Медсестра продолжает рассказывать мне о болезни матери: слабоумие изгрызло ее мозги, как парша. Некоторое время назад она перестала узнавать знакомых — даже нянечек, которых видит десять раз на дню. Если нянечка заходит к ней в палату, она спрашивает, как ее зовут, словно видит впервые. Она страдает недержанием мочи, часто кричит, иногда за едой. Ее преследуют кошмары. Терзают ужасные видения. Все это очень странно, — добавляет медсестра, — ведь больная не так уж стара. Ей нет и шестидесяти, но она чувствует себя, как девяностолетняя.

— Теперь вы все знаете и должны подготовиться к встрече, — заключает медсестра, глядя на меня маленькими суровыми глазками. — Это тяжело.
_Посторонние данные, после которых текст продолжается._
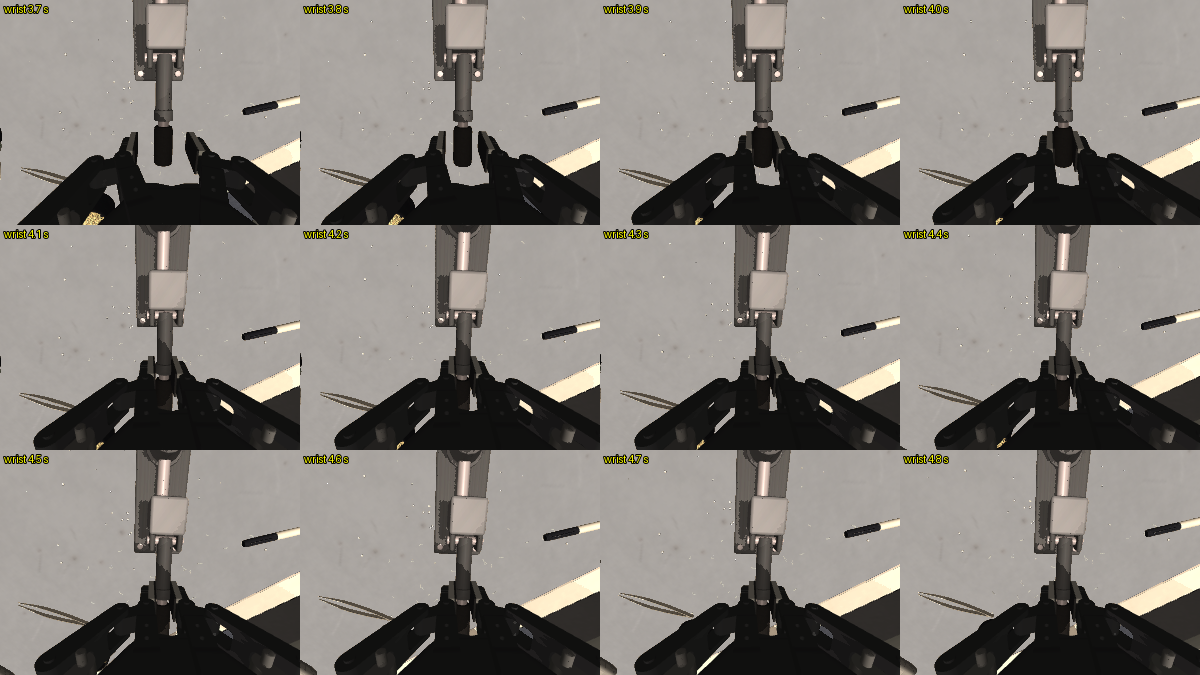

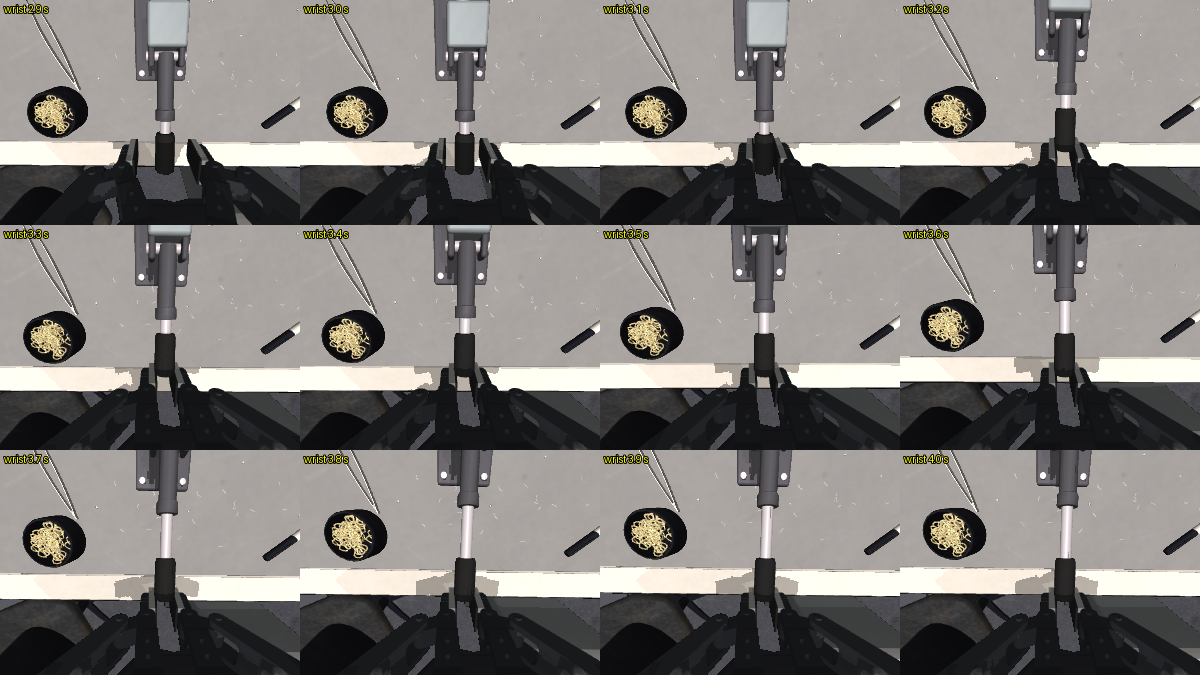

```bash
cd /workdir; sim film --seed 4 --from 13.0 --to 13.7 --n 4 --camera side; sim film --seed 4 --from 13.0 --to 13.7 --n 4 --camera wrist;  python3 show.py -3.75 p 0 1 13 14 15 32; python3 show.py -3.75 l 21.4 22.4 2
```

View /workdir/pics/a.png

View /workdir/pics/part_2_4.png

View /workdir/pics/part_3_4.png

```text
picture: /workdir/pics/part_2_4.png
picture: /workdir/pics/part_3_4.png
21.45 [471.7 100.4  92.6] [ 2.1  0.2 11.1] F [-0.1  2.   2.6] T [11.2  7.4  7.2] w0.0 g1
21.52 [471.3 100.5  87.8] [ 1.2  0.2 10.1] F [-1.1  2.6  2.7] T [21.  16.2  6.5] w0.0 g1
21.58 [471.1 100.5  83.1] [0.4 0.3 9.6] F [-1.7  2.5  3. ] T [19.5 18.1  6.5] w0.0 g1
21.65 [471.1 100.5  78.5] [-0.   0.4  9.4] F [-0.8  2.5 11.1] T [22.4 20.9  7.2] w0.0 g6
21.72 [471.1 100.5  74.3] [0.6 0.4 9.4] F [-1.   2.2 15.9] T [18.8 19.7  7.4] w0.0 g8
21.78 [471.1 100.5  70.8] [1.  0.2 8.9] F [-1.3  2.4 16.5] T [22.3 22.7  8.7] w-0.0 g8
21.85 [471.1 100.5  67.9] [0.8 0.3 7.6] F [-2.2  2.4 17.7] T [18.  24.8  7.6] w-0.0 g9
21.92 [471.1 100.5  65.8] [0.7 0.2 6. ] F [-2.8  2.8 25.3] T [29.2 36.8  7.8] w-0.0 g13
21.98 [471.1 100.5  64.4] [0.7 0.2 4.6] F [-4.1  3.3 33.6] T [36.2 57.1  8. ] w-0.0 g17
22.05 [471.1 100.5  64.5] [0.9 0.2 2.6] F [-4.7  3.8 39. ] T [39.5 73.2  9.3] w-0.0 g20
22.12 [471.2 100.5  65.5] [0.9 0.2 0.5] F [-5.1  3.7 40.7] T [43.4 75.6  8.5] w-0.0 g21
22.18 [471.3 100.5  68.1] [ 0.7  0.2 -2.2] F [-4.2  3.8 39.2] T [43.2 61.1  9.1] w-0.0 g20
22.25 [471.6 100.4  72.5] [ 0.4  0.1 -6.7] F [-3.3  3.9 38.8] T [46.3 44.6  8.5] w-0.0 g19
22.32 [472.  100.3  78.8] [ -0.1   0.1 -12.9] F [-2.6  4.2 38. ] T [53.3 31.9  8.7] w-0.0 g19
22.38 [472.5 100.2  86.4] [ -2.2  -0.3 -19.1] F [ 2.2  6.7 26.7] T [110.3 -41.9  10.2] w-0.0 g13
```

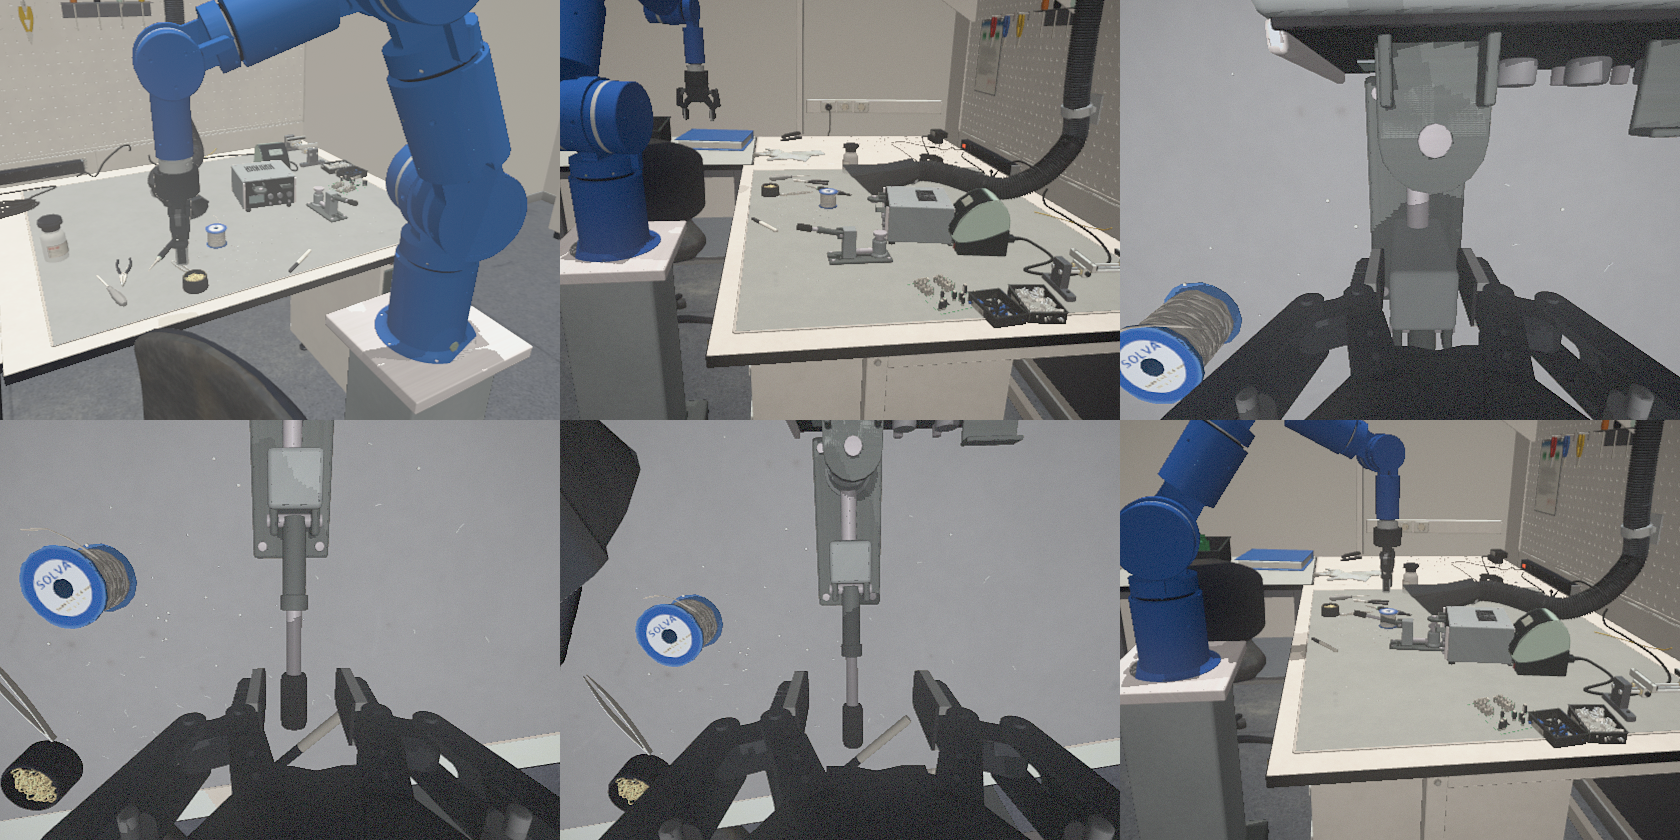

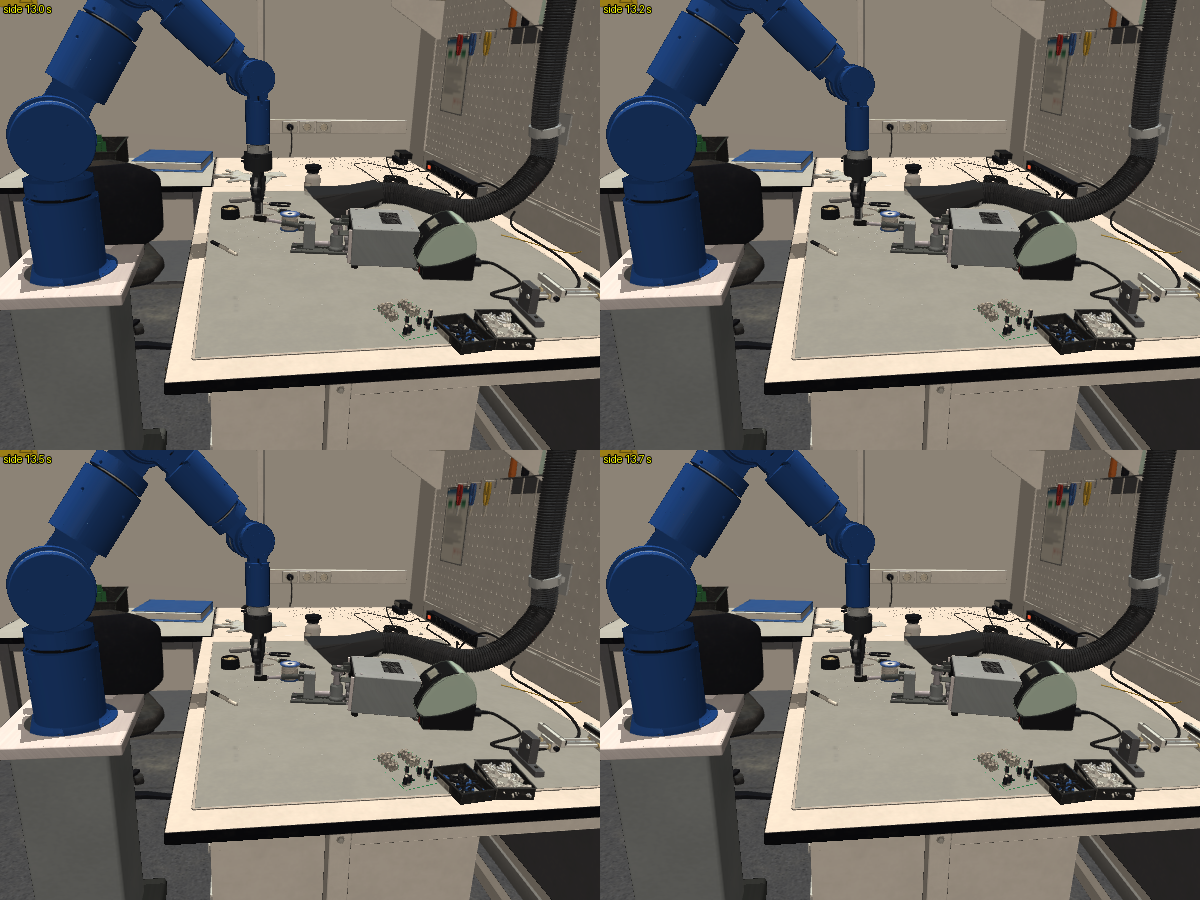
Не знаю, когда вы в последний раз видели вашу тетушку, но та женщина, с которой вы встретитесь сейчас, мало на нее похожа.

Я молчу. Не стану же я рассказывать ей, что в последний раз видел Джулиану, которая мне не тетка, а мать, давно позабытая мать, в тот самый день, когда меня убили на улицах Неаполя двадцать два года назад? И о том, что сегодняшнее ее состояние — следствие горя, которое свалилось на нее в тот день. Горя, которое все это время усугублялось, поглотило ее целиком, и она подчинилась ему с такой яростью, что возненавидела отца, который бездействовал, возненавидела свою жизнь, в которой после моей смерти осталась лишь пустота. И решила, что самое лучшее для нее, вернее единственное, на что она способна, — это вернуться в свой жалкий городок Каньяно и похоронить себя там заживо.

Конечно, она не подозревала, что смерть сыграет с ней страшную шутку и проберется в ее голову, которую будет уничтожать медленно, жестоко, превращая ее саму в безумную куклу. Что жизнь ее закончится здесь, в грязных коридорах геронтологического отделения больницы Сан-Джованни Ротондо, среди еле двигающихся больных, сгорбленных от одиночества и беседующих со стенами тихим боязливым голосом. Но, быть может, в глубине души ей на это наплевать. Я почти в этом уверен. Здесь или в другом месте, ей все равно. Она уже давно мертва.

— Поймите, — вновь заговорила медсестра, которая все же хочет убедиться, что я все понял, — очень мало шансов, что она вас узнает.

— Знаю, — улыбаюсь я.

И правда, шансов мало. Как она сможет узнать своего сына, с которым рассталась июньским утром 1980 года на пороге двери, после того как одела его и препоручила отцу? Вспомнит ли она, как в последний раз причесала и поцеловала меня? Но я помню тебя, Джулиана. Помню улыбающейся, помню твой виноватый взгляд — ведь в тот день ты уходила слишком рано. Ты клялась себе, что вечер посвятишь сыну и, как только вернешься, наверстаешь украденное у вас время, — ведь ты не подозревала, что тебе позвонят по телефону и этот звонок навсегда разобьет твою жизнь: ты побежишь куда-то, задыхаясь, с бескровными губами, а потом будешь плакать и плакать, без конца. Мать, я не видел тебя двадцать два года. Ты сдалась, решив, наверно, что тебе незачем больше жить и незачем вспоминать лица и имена. И теперь ты только и делаешь, что уничтожаешь свою память, ты больше не хочешь ничего помнить, ведь даже сына, того, кто был тебе дороже всего, в ней уже нет. Ты живешь среди кошмаров и стонов, испуганная и одинокая. Я знаю. Джулиана. Я встаю. Благодарю медсестру и протягиваю ей руку, чтобы ей не пришло в голову проводить меня. Она называет номер палаты. 507. Джулиана. Пора.